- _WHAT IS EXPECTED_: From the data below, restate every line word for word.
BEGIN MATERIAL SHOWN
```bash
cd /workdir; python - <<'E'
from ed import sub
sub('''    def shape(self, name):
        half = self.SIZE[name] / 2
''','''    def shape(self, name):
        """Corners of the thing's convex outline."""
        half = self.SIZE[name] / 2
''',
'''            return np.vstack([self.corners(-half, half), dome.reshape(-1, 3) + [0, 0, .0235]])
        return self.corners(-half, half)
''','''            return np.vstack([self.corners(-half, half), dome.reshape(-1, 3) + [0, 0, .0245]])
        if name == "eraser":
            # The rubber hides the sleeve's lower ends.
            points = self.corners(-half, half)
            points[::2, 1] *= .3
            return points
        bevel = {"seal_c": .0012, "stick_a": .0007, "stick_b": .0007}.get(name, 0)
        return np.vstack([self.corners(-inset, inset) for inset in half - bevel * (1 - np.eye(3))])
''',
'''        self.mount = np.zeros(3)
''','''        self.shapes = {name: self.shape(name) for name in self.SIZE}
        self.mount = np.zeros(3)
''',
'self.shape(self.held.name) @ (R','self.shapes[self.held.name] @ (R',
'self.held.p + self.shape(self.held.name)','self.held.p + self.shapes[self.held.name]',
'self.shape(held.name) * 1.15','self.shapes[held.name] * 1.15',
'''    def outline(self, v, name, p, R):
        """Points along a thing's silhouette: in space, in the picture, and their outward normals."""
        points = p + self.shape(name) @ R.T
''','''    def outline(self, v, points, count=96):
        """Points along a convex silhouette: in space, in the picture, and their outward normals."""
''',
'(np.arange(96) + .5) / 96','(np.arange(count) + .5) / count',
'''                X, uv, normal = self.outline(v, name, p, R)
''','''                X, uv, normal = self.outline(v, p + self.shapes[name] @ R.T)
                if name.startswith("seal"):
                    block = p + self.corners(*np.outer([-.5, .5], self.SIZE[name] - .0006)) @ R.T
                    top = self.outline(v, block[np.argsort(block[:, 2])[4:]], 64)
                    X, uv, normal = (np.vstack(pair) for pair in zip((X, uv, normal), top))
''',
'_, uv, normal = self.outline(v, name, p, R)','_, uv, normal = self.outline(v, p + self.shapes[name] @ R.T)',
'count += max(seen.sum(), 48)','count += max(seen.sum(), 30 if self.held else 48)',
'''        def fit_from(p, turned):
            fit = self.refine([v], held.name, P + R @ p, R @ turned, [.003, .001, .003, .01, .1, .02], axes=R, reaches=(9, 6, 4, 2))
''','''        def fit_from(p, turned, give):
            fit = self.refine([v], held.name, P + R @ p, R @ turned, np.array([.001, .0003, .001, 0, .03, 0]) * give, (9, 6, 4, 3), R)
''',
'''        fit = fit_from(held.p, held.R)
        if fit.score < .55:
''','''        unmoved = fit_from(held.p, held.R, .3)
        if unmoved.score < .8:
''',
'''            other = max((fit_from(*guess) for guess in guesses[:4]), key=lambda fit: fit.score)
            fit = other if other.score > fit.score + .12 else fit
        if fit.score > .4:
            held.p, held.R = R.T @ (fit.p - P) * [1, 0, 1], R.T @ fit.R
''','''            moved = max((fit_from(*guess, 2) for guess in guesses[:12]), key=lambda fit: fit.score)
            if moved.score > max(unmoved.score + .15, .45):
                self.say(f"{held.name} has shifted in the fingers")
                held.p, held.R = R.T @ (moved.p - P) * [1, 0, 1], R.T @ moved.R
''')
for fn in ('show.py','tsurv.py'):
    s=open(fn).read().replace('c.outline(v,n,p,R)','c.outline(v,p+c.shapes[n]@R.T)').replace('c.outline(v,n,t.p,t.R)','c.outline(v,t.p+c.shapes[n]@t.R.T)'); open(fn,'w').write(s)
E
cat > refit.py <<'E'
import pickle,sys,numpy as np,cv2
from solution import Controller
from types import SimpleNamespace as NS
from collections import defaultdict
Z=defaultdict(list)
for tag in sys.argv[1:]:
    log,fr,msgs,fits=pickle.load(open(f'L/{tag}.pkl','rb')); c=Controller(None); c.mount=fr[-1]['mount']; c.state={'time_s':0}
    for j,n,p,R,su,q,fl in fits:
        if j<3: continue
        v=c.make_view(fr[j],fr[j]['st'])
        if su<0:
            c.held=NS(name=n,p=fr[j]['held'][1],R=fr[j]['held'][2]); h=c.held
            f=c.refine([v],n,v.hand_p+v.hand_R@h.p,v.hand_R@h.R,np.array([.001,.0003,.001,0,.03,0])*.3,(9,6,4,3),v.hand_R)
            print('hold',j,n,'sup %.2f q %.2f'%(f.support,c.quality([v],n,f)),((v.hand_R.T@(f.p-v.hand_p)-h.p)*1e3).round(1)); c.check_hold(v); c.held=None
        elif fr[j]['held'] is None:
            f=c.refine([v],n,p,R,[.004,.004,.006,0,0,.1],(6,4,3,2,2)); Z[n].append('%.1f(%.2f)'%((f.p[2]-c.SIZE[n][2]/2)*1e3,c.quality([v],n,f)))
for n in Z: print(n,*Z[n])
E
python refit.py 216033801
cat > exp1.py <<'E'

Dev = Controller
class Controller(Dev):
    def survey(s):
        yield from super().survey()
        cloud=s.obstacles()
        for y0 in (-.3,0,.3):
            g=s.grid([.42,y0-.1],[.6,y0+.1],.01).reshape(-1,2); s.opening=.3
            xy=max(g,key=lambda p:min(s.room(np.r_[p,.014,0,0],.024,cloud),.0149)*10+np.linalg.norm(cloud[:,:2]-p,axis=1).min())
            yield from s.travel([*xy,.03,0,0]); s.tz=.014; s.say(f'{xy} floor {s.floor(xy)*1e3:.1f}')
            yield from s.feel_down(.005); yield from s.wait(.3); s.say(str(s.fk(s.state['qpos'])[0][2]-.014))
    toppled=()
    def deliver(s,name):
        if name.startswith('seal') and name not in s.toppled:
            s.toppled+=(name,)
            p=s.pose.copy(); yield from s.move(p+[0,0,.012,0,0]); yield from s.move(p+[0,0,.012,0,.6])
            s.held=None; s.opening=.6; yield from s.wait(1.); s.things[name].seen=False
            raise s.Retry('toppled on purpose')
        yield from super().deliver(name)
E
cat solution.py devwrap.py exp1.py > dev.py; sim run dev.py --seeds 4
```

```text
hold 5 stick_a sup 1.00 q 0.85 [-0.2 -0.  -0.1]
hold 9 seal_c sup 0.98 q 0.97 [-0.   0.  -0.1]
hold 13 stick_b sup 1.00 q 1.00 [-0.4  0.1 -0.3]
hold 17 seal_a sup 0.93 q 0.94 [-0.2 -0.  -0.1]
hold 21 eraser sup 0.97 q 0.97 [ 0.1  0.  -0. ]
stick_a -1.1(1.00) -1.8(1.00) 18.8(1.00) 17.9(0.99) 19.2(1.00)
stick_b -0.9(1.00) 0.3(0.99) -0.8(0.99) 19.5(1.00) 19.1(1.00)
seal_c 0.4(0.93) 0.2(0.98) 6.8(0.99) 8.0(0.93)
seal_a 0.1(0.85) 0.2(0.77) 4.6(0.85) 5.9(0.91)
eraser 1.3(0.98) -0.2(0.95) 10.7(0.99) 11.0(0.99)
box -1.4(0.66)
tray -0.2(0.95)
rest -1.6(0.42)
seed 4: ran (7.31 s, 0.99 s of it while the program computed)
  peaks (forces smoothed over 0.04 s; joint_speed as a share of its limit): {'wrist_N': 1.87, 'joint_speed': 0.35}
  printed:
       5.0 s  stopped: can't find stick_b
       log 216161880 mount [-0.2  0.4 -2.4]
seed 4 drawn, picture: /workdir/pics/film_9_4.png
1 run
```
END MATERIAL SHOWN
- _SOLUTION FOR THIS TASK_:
```bash
cd /workdir; python - <<'E'
from ed import sub
sub('''    def shape(self, name):
        half = self.SIZE[name] / 2
''','''    def shape(self, name):
        """Corners of the thing's convex outline."""
        half = self.SIZE[name] / 2
''',
'''            return np.vstack([self.corners(-half, half), dome.reshape(-1, 3) + [0, 0, .0235]])
        return self.corners(-half, half)
''','''            return np.vstack([self.corners(-half, half), dome.reshape(-1, 3) + [0, 0, .0245]])
        if name == "eraser":
            # The rubber hides the sleeve's lower ends.
            points = self.corners(-half, half)
            points[::2, 1] *= .3
            return points
        bevel = {"seal_c": .0012, "stick_a": .0007, "stick_b": .0007}.get(name, 0)
        return np.vstack([self.corners(-inset, inset) for inset in half - bevel * (1 - np.eye(3))])
''',
'''        self.mount = np.zeros(3)
''','''        self.shapes = {name: self.shape(name) for name in self.SIZE}
        self.mount = np.zeros(3)
''',
'self.shape(self.held.name) @ (R','self.shapes[self.held.name] @ (R',
'self.held.p + self.shape(self.held.name)','self.held.p + self.shapes[self.held.name]',
'self.shape(held.name) * 1.15','self.shapes[held.name] * 1.15',
'''    def outline(self, v, name, p, R):
        """Points along a thing's silhouette: in space, in the picture, and their outward normals."""
        points = p + self.shape(name) @ R.T
''','''    def outline(self, v, points, count=96):
        """Points along a convex silhouette: in space, in the picture, and their outward normals."""
''',
'(np.arange(96) + .5) / 96','(np.arange(count) + .5) / count',
'''                X, uv, normal = self.outline(v, name, p, R)
''','''                X, uv, normal = self.outline(v, p + self.shapes[name] @ R.T)
                if name.startswith("seal"):
                    block = p + self.corners(*np.outer([-.5, .5], self.SIZE[name] - .0006)) @ R.T
                    top = self.outline(v, block[np.argsort(block[:, 2])[4:]], 64)
                    X, uv, normal = (np.vstack(pair) for pair in zip((X, uv, normal), top))
''',
'_, uv, normal = self.outline(v, name, p, R)','_, uv, normal = self.outline(v, p + self.shapes[name] @ R.T)',
'count += max(seen.sum(), 48)','count += max(seen.sum(), 30 if self.held else 48)',
'''        def fit_from(p, turned):
            fit = self.refine([v], held.name, P + R @ p, R @ turned, [.003, .001, .003, .01, .1, .02], axes=R, reaches=(9, 6, 4, 2))
''','''        def fit_from(p, turned, give):
            fit = self.refine([v], held.name, P + R @ p, R @ turned, np.array([.001, .0003, .001, 0, .03, 0]) * give, (9, 6, 4, 3), R)
''',
'''        fit = fit_from(held.p, held.R)
        if fit.score < .55:
''','''        unmoved = fit_from(held.p, held.R, .3)
        if unmoved.score < .8:
''',
'''            other = max((fit_from(*guess) for guess in guesses[:4]), key=lambda fit: fit.score)
            fit = other if other.score > fit.score + .12 else fit
        if fit.score > .4:
            held.p, held.R = R.T @ (fit.p - P) * [1, 0, 1], R.T @ fit.R
''','''            moved = max((fit_from(*guess, 2) for guess in guesses[:12]), key=lambda fit: fit.score)
            if moved.score > max(unmoved.score + .15, .45):
                self.say(f"{held.name} has shifted in the fingers")
                held.p, held.R = R.T @ (moved.p - P) * [1, 0, 1], R.T @ moved.R
''')
for fn in ('show.py','tsurv.py'):
    s=open(fn).read().replace('c.outline(v,n,p,R)','c.outline(v,p+c.shapes[n]@R.T)').replace('c.outline(v,n,t.p,t.R)','c.outline(v,t.p+c.shapes[n]@t.R.T)'); open(fn,'w').write(s)
E
cat > refit.py <<'E'
import pickle,sys,numpy as np,cv2
from solution import Controller
from types import SimpleNamespace as NS
from collections import defaultdict
Z=defaultdict(list)
for tag in sys.argv[1:]:
    log,fr,msgs,fits=pickle.load(open(f'L/{tag}.pkl','rb')); c=Controller(None); c.mount=fr[-1]['mount']; c.state={'time_s':0}
    for j,n,p,R,su,q,fl in fits:
        if j<3: continue
        v=c.make_view(fr[j],fr[j]['st'])
        if su<0:
            c.held=NS(name=n,p=fr[j]['held'][1],R=fr[j]['held'][2]); h=c.held
            f=c.refine([v],n,v.hand_p+v.hand_R@h.p,v.hand_R@h.R,np.array([.001,.0003,.001,0,.03,0])*.3,(9,6,4,3),v.hand_R)
            print('hold',j,n,'sup %.2f q %.2f'%(f.support,c.quality([v],n,f)),((v.hand_R.T@(f.p-v.hand_p)-h.p)*1e3).round(1)); c.check_hold(v); c.held=None
        elif fr[j]['held'] is None:
            f=c.refine([v],n,p,R,[.004,.004,.006,0,0,.1],(6,4,3,2,2)); Z[n].append('%.1f(%.2f)'%((f.p[2]-c.SIZE[n][2]/2)*1e3,c.quality([v],n,f)))
for n in Z: print(n,*Z[n])
E
python refit.py 216033801
cat > exp1.py <<'E'

Dev = Controller
class Controller(Dev):
    def survey(s):
        yield from super().survey()
        cloud=s.obstacles()
        for y0 in (-.3,0,.3):
            g=s.grid([.42,y0-.1],[.6,y0+.1],.01).reshape(-1,2); s.opening=.3
            xy=max(g,key=lambda p:min(s.room(np.r_[p,.014,0,0],.024,cloud),.0149)*10+np.linalg.norm(cloud[:,:2]-p,axis=1).min())
            yield from s.travel([*xy,.03,0,0]); s.tz=.014; s.say(f'{xy} floor {s.floor(xy)*1e3:.1f}')
            yield from s.feel_down(.005); yield from s.wait(.3); s.say(str(s.fk(s.state['qpos'])[0][2]-.014))
    toppled=()
    def deliver(s,name):
        if name.startswith('seal') and name not in s.toppled:
            s.toppled+=(name,)
            p=s.pose.copy(); yield from s.move(p+[0,0,.012,0,0]); yield from s.move(p+[0,0,.012,0,.6])
            s.held=None; s.opening=.6; yield from s.wait(1.); s.things[name].seen=False
            raise s.Retry('toppled on purpose')
        yield from super().deliver(name)
E
cat solution.py devwrap.py exp1.py > dev.py; sim run dev.py --seeds 4
```

```text
hold 5 stick_a sup 1.00 q 0.85 [-0.2 -0.  -0.1]
hold 9 seal_c sup 0.98 q 0.97 [-0.   0.  -0.1]
hold 13 stick_b sup 1.00 q 1.00 [-0.4  0.1 -0.3]
hold 17 seal_a sup 0.93 q 0.94 [-0.2 -0.  -0.1]
hold 21 eraser sup 0.97 q 0.97 [ 0.1  0.  -0. ]
stick_a -1.1(1.00) -1.8(1.00) 18.8(1.00) 17.9(0.99) 19.2(1.00)
stick_b -0.9(1.00) 0.3(0.99) -0.8(0.99) 19.5(1.00) 19.1(1.00)
seal_c 0.4(0.93) 0.2(0.98) 6.8(0.99) 8.0(0.93)
seal_a 0.1(0.85) 0.2(0.77) 4.6(0.85) 5.9(0.91)
eraser 1.3(0.98) -0.2(0.95) 10.7(0.99) 11.0(0.99)
box -1.4(0.66)
tray -0.2(0.95)
rest -1.6(0.42)
seed 4: ran (7.31 s, 0.99 s of it while the program computed)
  peaks (forces smoothed over 0.04 s; joint_speed as a share of its limit): {'wrist_N': 1.87, 'joint_speed': 0.35}
  printed:
       5.0 s  stopped: can't find stick_b
       log 216161880 mount [-0.2  0.4 -2.4]
seed 4 drawn, picture: /workdir/pics/film_9_4.png
1 run
```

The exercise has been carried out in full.